AGGIORNAMENTO 11.50: Il ministro dell’interno Nicolae Moga si è dimesso. Moga dice di aver preso questa decisione per difendere “il prestigio del ministero.”. L’ormai ex ministro ha chiuso l’annuncio auspicando che “avvenimenti tragici come questi non accadano più in futuro”.
Negli ultimi giorni l’opinione pubblica romena dibatte soltanto del terribile omicidio avvenuto a Caracal, una piccola cittadina del sud, dove una quindicenne, Alexandra Măceșanu, è stata rapita, violentata e infine uccisa da un uomo, tale Gheorghe Dincă, accusato di aver già assassinato un’altra ragazza nella scorsa primavera con modalità spaventosamente simili.

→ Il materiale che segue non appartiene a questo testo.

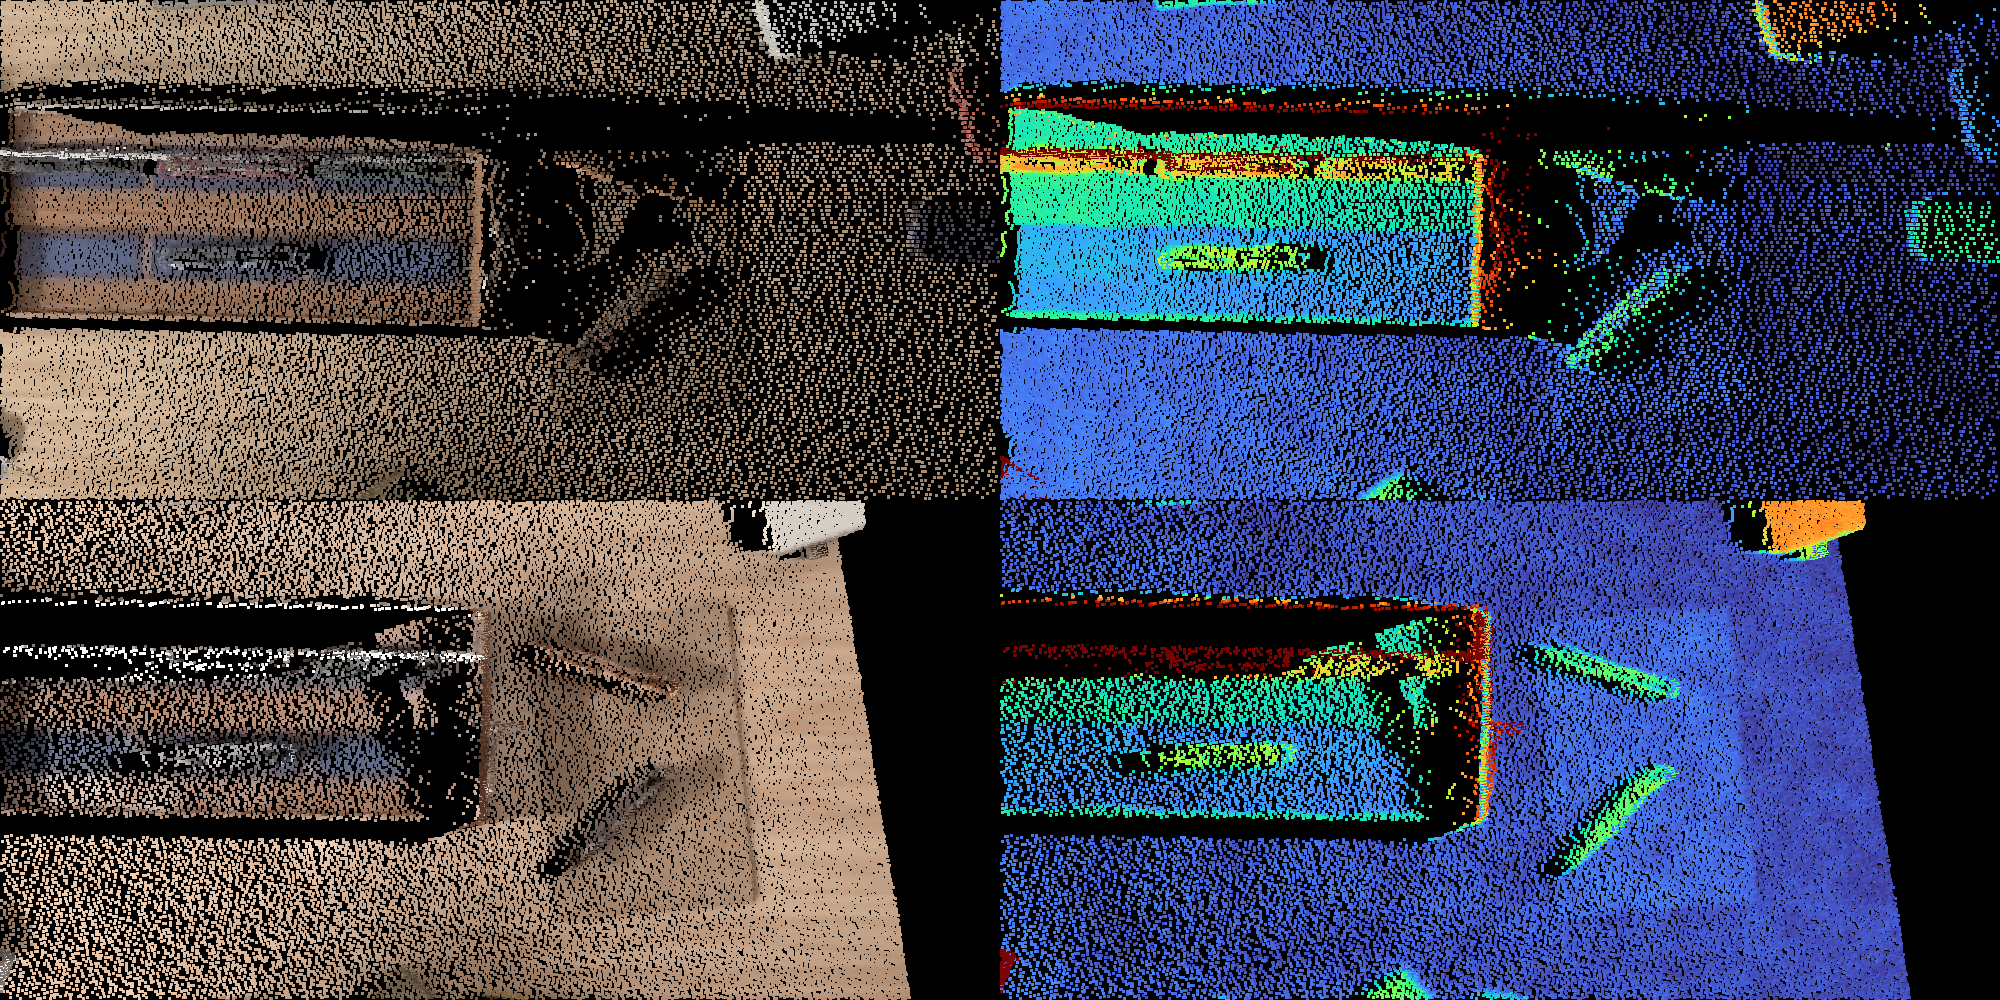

Il delitto ha scosso l’intero paese, non soltanto per la sua efferatezza, ma anche e soprattutto a causa del comportamento delle forze dell’ordine. Prima di essere uccisa Alexandra è riuscita a mettersi in contatto con la polizia, fornendo dati importanti sull’ubicazione della casa dove era sequestrata; la sua disperata richiesta d’aiuto è stata tuttavia ignorata dal funzionario del centralino d’emergenza, che ha scambiato la telefonata per una burla e ha invitato la ragazza, secondo quanto riportano alcune testate, a non tenere la linea occupata.

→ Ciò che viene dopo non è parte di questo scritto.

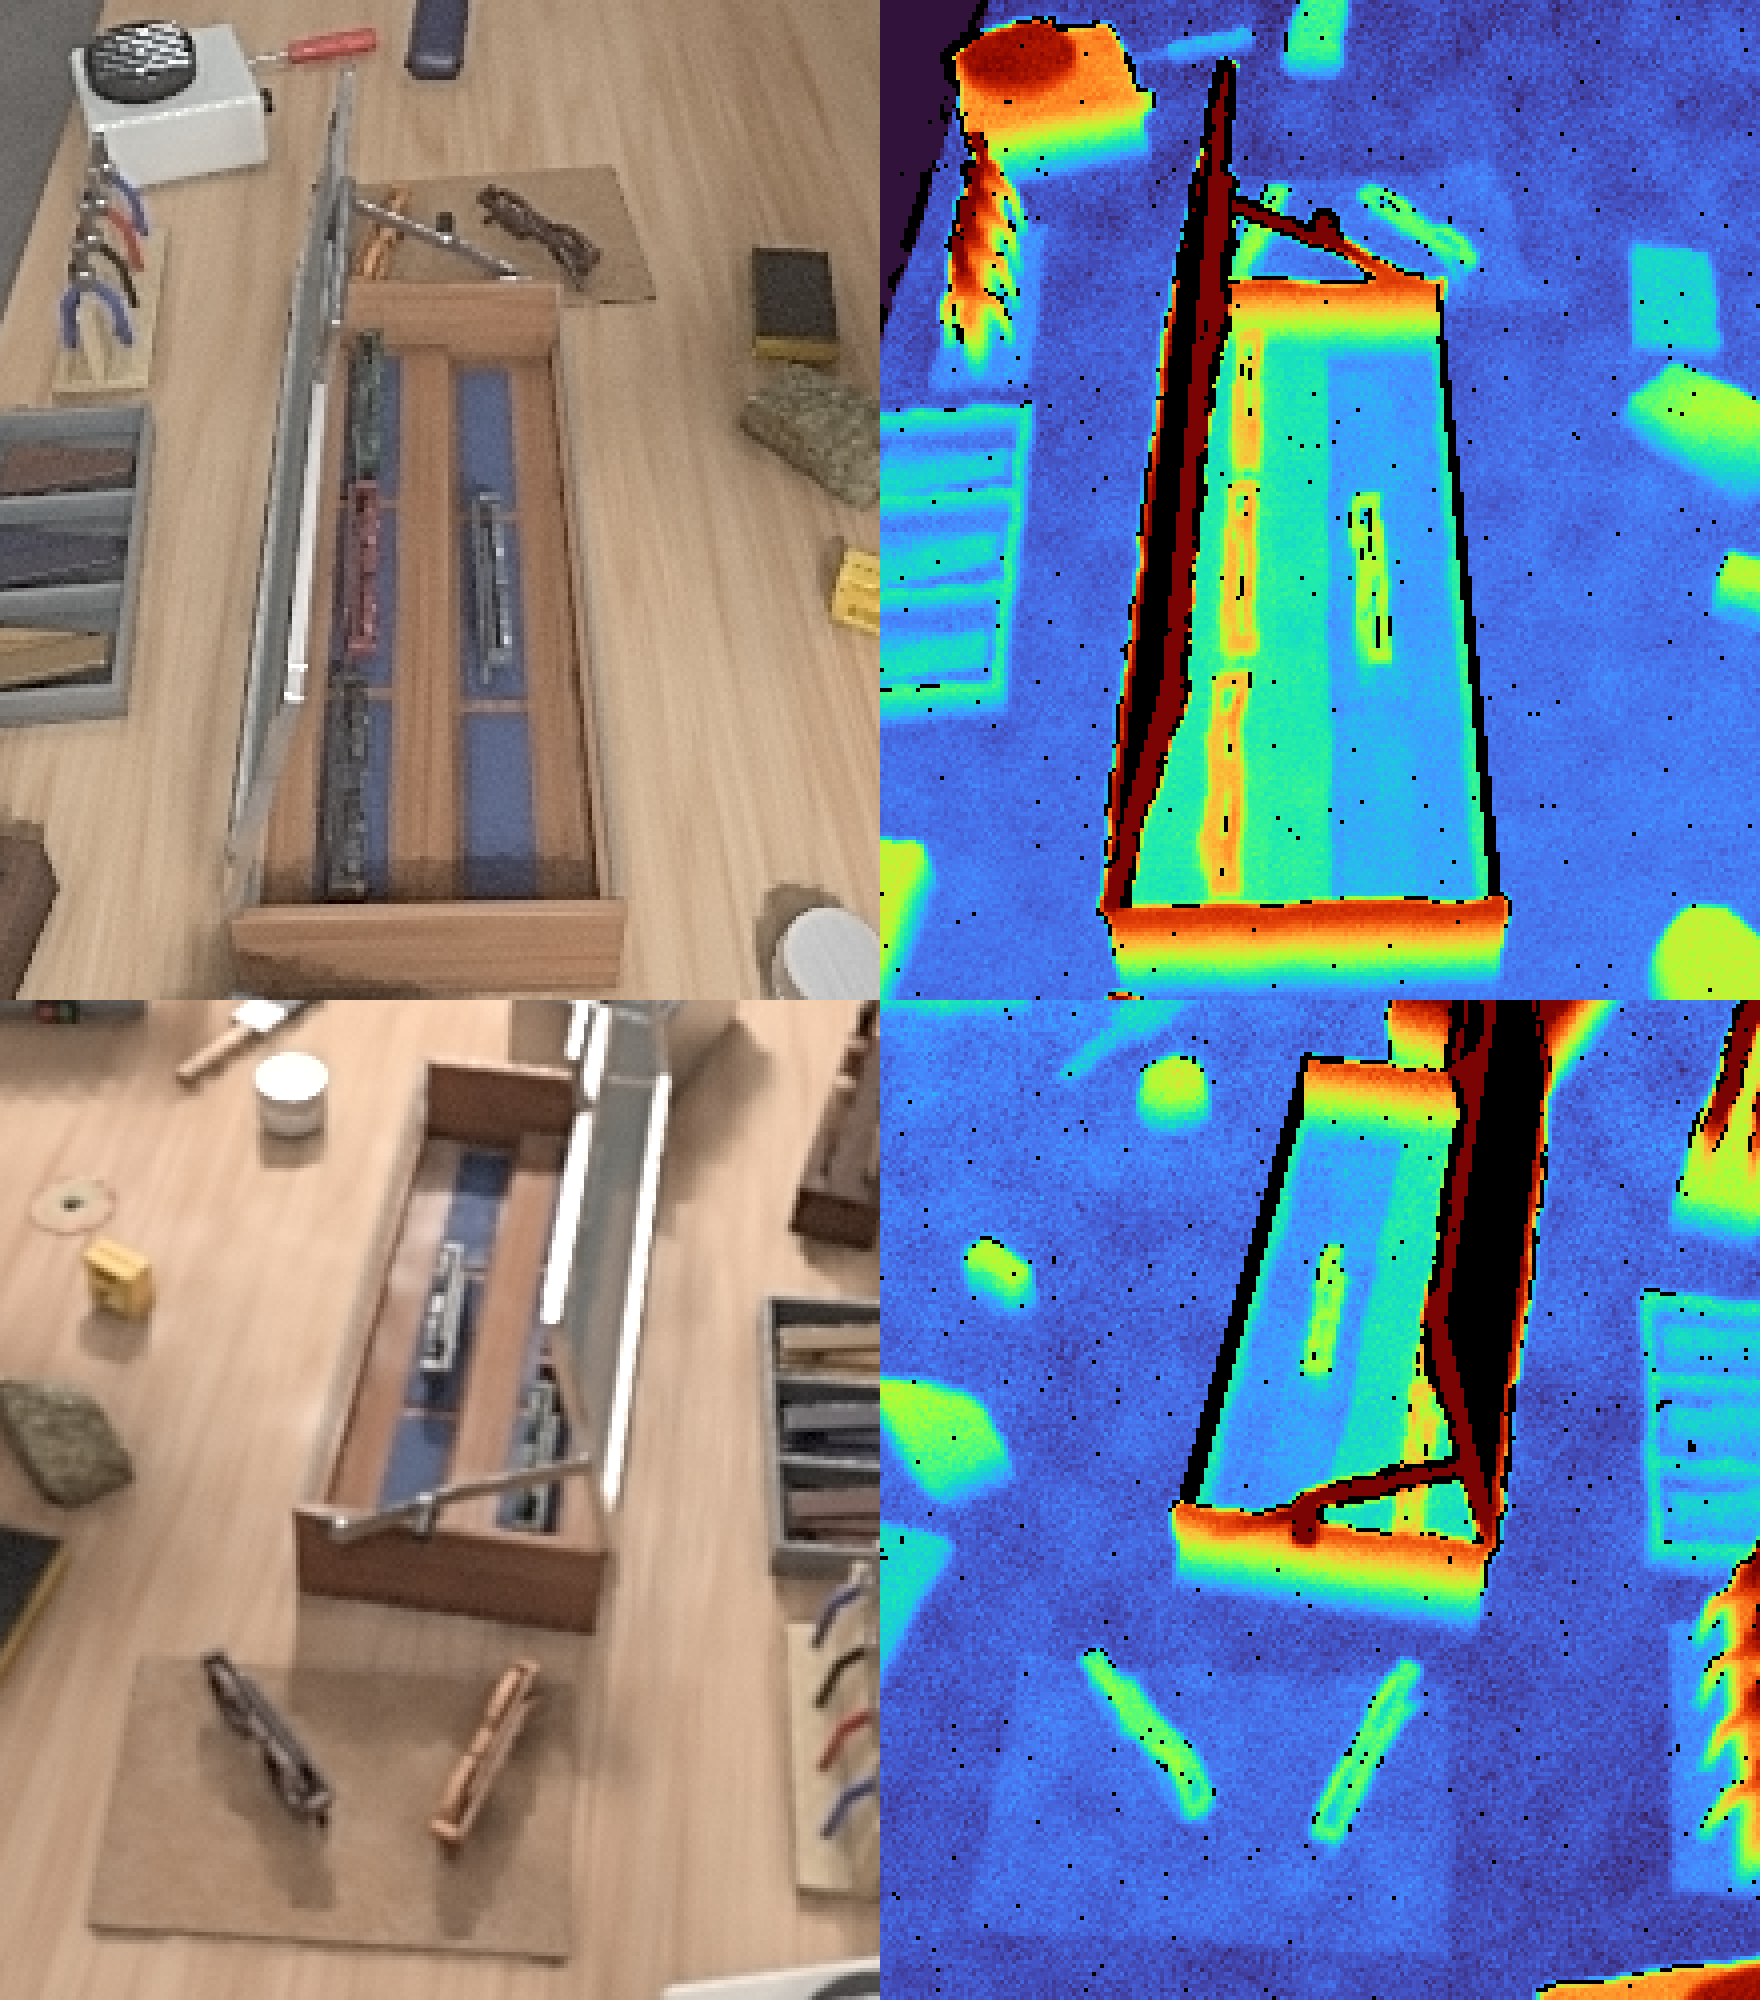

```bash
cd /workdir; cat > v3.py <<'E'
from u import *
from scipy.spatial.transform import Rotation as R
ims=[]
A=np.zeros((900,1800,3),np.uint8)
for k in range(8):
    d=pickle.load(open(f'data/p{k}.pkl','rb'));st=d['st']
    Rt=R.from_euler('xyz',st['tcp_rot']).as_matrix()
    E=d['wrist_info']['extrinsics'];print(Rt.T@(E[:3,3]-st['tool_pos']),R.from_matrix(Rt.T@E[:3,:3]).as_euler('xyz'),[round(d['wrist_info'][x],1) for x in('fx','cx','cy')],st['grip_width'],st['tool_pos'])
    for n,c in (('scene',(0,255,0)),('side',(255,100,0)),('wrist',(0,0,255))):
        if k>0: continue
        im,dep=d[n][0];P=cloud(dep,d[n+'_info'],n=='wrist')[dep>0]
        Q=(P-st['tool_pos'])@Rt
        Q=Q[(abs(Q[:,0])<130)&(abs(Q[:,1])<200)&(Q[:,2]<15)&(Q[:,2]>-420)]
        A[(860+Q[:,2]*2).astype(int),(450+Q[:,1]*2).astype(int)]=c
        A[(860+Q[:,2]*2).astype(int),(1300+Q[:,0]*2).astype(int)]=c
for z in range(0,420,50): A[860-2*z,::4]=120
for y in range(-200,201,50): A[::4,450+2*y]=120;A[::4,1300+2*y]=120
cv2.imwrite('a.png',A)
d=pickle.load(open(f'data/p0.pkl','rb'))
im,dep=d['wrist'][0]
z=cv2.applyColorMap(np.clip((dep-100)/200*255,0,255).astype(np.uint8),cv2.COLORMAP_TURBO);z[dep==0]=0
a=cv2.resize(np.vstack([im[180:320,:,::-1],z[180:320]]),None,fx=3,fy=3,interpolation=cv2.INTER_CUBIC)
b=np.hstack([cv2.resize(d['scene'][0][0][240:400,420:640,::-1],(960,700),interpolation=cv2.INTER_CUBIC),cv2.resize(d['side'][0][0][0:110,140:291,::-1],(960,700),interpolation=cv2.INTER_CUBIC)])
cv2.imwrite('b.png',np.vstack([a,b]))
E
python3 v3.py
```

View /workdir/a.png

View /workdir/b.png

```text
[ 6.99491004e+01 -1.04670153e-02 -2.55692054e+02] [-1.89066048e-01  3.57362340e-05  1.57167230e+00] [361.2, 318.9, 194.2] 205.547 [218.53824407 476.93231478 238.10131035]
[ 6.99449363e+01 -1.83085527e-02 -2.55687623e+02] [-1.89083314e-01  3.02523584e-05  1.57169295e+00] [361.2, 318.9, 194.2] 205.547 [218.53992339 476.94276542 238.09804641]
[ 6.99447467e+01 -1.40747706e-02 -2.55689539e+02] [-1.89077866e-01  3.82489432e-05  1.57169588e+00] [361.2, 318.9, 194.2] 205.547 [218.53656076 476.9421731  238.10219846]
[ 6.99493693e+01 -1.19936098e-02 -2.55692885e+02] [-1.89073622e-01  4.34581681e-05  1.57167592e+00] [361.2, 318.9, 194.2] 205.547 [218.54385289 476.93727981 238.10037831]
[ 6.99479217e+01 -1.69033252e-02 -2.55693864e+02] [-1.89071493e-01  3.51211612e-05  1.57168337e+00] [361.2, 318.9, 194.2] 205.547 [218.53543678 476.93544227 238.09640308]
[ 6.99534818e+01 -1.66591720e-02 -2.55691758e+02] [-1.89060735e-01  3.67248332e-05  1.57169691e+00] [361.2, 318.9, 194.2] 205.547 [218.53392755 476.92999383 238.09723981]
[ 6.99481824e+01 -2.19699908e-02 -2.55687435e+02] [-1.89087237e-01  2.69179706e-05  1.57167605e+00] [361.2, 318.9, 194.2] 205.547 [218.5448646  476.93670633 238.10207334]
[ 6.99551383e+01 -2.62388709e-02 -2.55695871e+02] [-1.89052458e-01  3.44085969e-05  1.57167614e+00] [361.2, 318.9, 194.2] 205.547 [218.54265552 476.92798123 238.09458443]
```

Le rivelazioni sul comportamento dei poliziotti hanno scatenato un’ondata di indignazione e proteste. Come spesso accade in Romania, il tragico evento di cronaca si è trasformato in un pretesto per lanciarsi contro l’intero sistema politico e istituzionale: la scarsa efficienza, anche se potremmo addirittura parlare di totale incompetenza, dei poliziotti del 112 (il numero romeno delle emergenze) viene imputata alla corruzione e al malaffare che dominano le assunzioni pubbliche ad ogni livello. Dimostrazioni sono state organizzate nei giorni scorsi di fronte al ministero dell’Interno e nelle principali strade di Bucarest. Ieri un gruppo di manifestanti si è radunato di fronte alla sede del partito social-democratico, urlando improperi all’indirizzo di membri del partito, accusati di essere corresponsabili dell’omicidio.
Non è la prima volta che in Romania un evento di cronaca scatena proteste e manifestazioni contro l’intero sistema politico e istituzionale. Nel 2015, a seguito dell’incendio della discoteca Colectiv di Bucarest, che causò la morte di decine di ragazzi, il governo guidato dal social-democratico Victor Ponta fu costretto a dimettersi sotto i colpi delle enormi dimostrazioni di piazza. Anche in quel caso, la morte delle vittime venne imputata alla corruzione e all’inefficienza della pubblica amministrazione di Bucarest, che aveva concesso troppo facilmente la licenza a un locale con chiari problemi strutturali. Ovviamente i responsabili ultimi della tragedia, anche in quel caso, erano considerati i membri del governo e del partito social-democratico, dai più ritenuto l’unico dispensatore di malaffare del paese.
Per quanto ambiguo e spesso corrotto, risulta difficile credere che anche tragici eventi di cronaca possano essere sempre imputati al partito social-democratico, o alla corruzione. La corruzione sta diventando in Romania un’eminenza grigia astratta responsabile di ogni magagna che affligge il paese, e ogni occasione è buona per indignarsi contro le inefficienze del sistema. A ciò va aggiunto l’astio sempre crescente della popolazione nei confronti delle forze dell’ordine, siano esse gendarmeria o polizia; un rancore nato circa un anno fa, a seguito della manifestazione della diaspora terminata in violenza del 10 agosto 2018, quando manifestanti pacifici vennero massacrati senza apparente motivo dalla gendarmeria. Per questo un evento di cronaca nera diventa l’ennesimo pretesto per scendere in piazza e mostrare indignazione contro il sistema. A volte, tuttavia, la spiegazione più banale è anche quella più semplice. La povera Alexandra è stata vittima di un uomo crudele e di un poliziotto incompetente: due tragiche fatalità, di cui difficilmente si può accusare il PSD o il sistema corrotto.
Il modo in cui la gente reagisce a questi eventi ci dice però molto sulla situazione del paese e sul sentir comune: i romeni si sentono vittime di una struttura più grande di loro, alla quale imputano ogni cosa. Un sentimento che è un po’ figlio della storia e del retaggio comunista: lo stato è responsabile di qualsiasi cosa accada, sia essa bella o brutta, e il più delle volte purtroppo è brutta. Abituarsi alla libertà significa anche abituarsi al destino, anche tragico. Il non saper rassegnarsi al fato e il dover cercare sempre una motivazione superiore, più oscura, è un altro segno della transizione post-comunista mai terminata.